Some places are known for their doors. Many places in Europe have old and interesting doors – doors that have been around for centuries. In the U.S., the older cities like New Orleans work as well.
Franklin D. Roosevelt once said, “New Orleans makes it possible to go to Europe without ever leaving the United States.” I’ve have the best luck finding doors in the French Quarter.
But don’t discount the doors closer to home. Go and explore an old neighborhood in your city. The older buildings tend to have more interesting architectural details. They were built in an age that seemed to have more pride in craftsmanship. And older doors, if not well maintained, will display a patina or a weathered texture or peeled paint. That is why I even enjoy venturing into depressed neighborhoods with abandoned buildings. Though make sure you watch out for your personal safety!
These doors are from depressed neighborhoods in north St. Louis.
Don’t forget to look for industrial doors, too. Often these doors will show the wear and tear of use. These doors are in West Bottoms, an old factory/warehouse district near downtown Kansas City, that is being revived as a resale and entertainment district. This photo shows doors in three stages: open (or rather, missing), half open, and closed.
Remember this challenge is about photographing when one door closes…..(another opens).
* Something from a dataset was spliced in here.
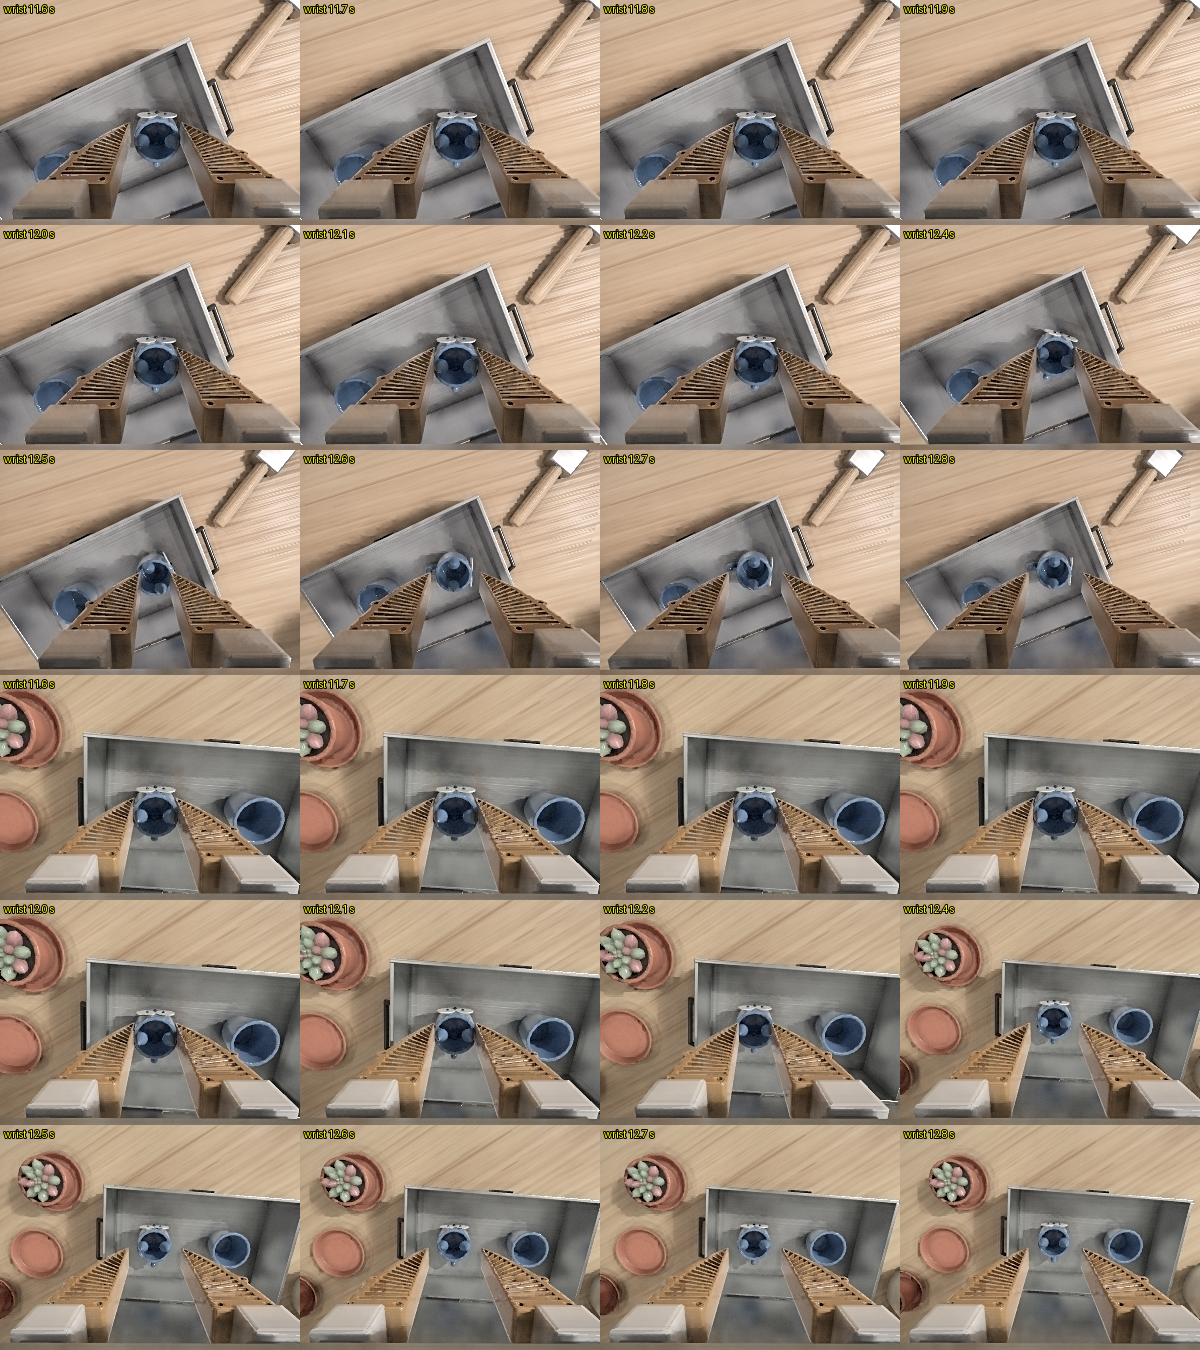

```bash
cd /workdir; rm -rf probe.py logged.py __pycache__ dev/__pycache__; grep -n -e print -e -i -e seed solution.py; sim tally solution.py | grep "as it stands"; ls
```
There’s no need to choose just one door this week. Door collages are popular for postcards. It’s easy to make a collection through PicMonkey or PhotoCollage.
Welcome to Wits End Photography blog, my name is Jenn Mishra. I'm an American photographer born in Colorado and based in the St. Louis metro area. I love to travel, but even when at home, I try to keep the same sense of adventure – looking for novelty in the everyday; finding the extraordinary in the ordinary.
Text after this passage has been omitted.